Central bank sees 3 hikes next year

WASHINGTON — The Federal Reserve is raising its key interest rate for the third time this year and foresees three additional hikes in 2018.

The Fed announced Wednesday that it’s lifting its short-term rate by a modest quarter-point to a still-low range of 1.25 percent to 1.5 percent. It also is continuing to slowly shrink its bond portfolio. Together, the two steps could lead over time to higher loan rates for consumers and businesses and slightly better returns for savers.

The central bank said in a statement after its latest policy meeting that it expects the job market and the economy to strengthen. Partly as a result, it expects to keep raising rates at the same incremental pace next year under the leadership of Jerome Powell, who will succeed Janet Yellen as Fed chairman in February.

The Fed’s action was approved 7-2, with Charles Evans, president of the Fed’s Chicago regional bank, and Neel Kashkari, head of the Minneapolis Fed, voting no. Both preferred to keep the benchmark rate unchanged.

Its projections for future hikes, based on estimates of the 16 officials who took part in the rate discussions, showed that the median expectation remains three rate hikes in 2018, at least two in 2019 and two more in 2020.

By then, the Fed’s target for short-term rates would have reached 3.1 percent — slightly above its current estimate of a long-term neutral rate of 2.8 percent. That would mean the Fed would still be seeking to tighten credit three years from now.
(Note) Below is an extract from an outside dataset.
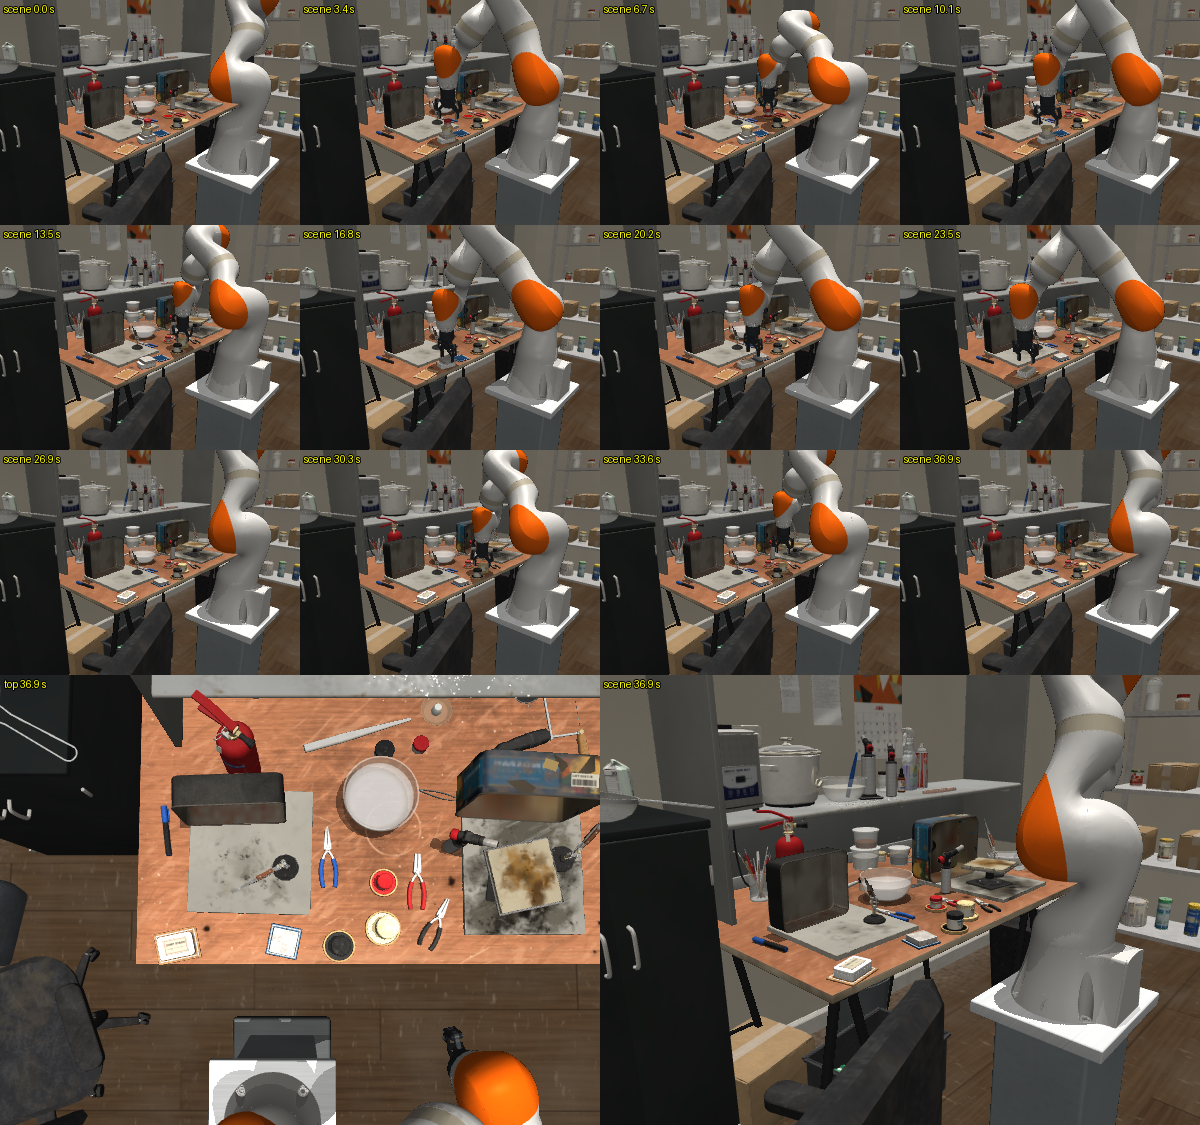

Investors are looking to Yellen’s final scheduled news conference as Fed chair for any clues to what the central bank might have in store for 2018 under Powell. Powell has been a Yellen ally who backed her cautious stance toward rate hikes in his five years on the Fed’s board.

Powell will be joined by several new Fed board members who, like him, are being chosen by President Donald Trump. Some analysts say they think that while Powell might not deviate much from Yellen’s rate policy, he and the new board members may adopt a looser approach to their regulation of the banking system.
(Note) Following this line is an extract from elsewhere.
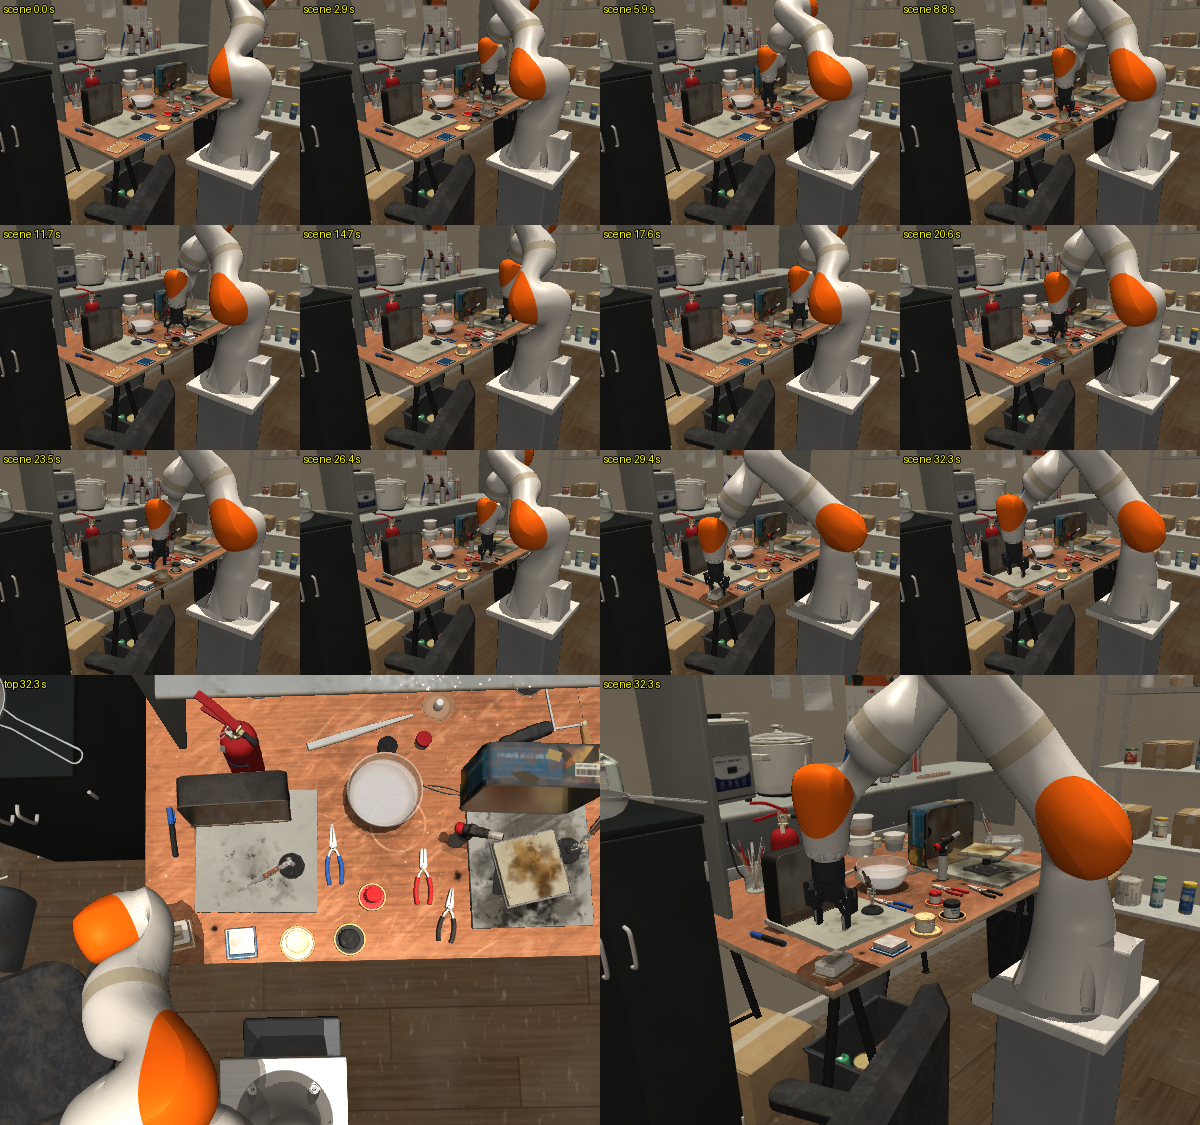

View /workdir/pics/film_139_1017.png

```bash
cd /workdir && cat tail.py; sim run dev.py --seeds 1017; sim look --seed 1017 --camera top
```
On Wednesday, the Fed boosted its forecast for growth to 2.5 percent next year, up from its previous forecast of 2.1 percent. But it then foresees growth slowing to 2.1 percent in 2019 and 2 percent in 2020.
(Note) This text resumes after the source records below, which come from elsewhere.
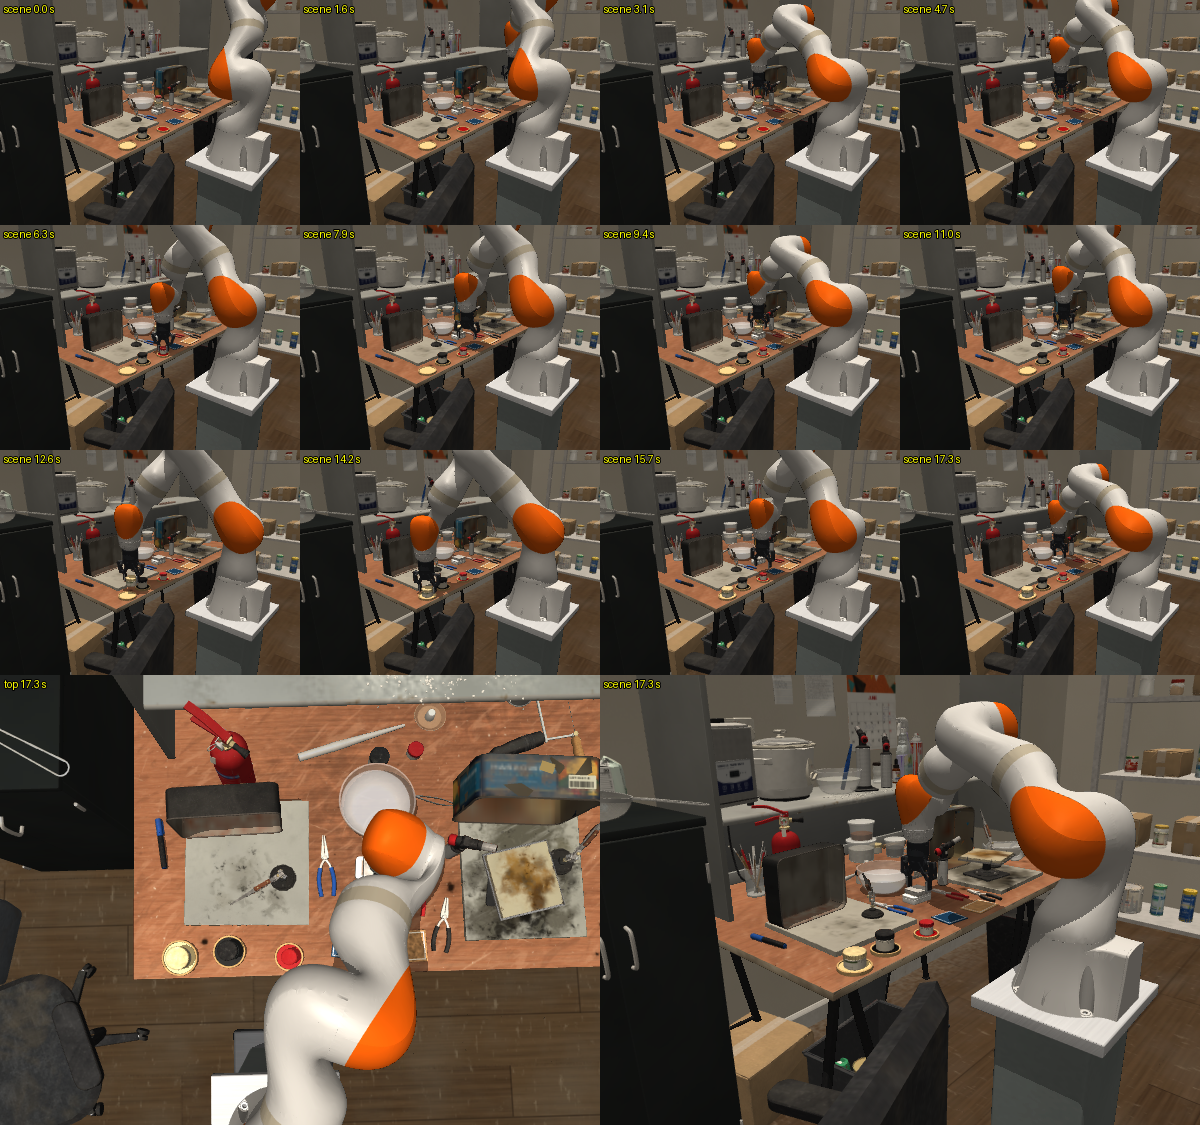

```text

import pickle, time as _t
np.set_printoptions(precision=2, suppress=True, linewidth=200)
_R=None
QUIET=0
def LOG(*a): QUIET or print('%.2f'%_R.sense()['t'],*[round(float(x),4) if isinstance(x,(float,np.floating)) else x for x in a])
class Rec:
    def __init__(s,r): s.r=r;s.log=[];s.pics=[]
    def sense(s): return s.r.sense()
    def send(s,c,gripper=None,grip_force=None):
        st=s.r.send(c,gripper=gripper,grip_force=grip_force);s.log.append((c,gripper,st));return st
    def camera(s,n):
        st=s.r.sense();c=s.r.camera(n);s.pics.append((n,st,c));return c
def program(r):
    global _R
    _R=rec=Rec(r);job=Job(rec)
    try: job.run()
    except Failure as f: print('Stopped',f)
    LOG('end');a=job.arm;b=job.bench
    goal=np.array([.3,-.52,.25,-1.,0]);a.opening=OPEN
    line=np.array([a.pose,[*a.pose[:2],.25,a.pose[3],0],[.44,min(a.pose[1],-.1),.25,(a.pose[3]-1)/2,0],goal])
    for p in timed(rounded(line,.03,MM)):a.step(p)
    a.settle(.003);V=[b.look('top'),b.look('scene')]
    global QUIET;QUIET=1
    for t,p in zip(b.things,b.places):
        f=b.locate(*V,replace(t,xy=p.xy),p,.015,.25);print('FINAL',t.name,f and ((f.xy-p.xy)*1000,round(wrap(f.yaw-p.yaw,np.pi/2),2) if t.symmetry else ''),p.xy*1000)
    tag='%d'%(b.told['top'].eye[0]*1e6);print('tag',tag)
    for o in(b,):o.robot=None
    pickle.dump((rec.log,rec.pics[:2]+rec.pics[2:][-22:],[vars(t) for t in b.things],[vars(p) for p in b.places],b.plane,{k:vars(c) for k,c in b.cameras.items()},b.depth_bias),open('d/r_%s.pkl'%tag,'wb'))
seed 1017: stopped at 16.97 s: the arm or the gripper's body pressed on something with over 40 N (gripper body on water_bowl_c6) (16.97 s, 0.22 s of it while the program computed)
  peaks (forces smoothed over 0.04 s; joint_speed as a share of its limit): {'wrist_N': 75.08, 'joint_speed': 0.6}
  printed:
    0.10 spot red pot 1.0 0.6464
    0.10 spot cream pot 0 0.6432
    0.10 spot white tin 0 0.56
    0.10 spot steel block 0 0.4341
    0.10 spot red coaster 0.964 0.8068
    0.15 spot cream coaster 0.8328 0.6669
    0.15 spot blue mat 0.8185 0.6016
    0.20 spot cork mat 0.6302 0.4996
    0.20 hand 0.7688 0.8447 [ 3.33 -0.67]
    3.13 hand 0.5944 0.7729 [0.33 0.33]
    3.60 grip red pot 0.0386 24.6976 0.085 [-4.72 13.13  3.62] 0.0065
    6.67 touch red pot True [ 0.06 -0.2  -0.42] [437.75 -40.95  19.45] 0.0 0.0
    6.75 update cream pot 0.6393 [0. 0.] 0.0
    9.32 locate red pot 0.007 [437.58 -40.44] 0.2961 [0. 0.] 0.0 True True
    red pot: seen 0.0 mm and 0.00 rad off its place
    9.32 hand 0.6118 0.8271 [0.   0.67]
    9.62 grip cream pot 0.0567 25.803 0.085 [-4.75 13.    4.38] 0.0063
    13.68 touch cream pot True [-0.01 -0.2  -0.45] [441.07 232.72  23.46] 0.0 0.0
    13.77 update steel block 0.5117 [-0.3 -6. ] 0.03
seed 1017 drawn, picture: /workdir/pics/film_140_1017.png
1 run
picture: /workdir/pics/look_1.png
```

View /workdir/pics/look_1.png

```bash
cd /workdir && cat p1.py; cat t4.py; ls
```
The Fed modified its forecast to take into account that unemployment has fallen lower this year than it had expected. For the next two years, the Fed projects that unemployment will decline from the current 4.1 percent to 3.9 percent in 2018 and 2019 and then tick up to 4 percent in 2020.

It also expects inflation to rise from 1.7 percent this year to 1.9 percent in 2018 and 2 percent in 2019. The Fed’s inflation target is 2 percent, But it has puzzlingly remained below that level for more than five years.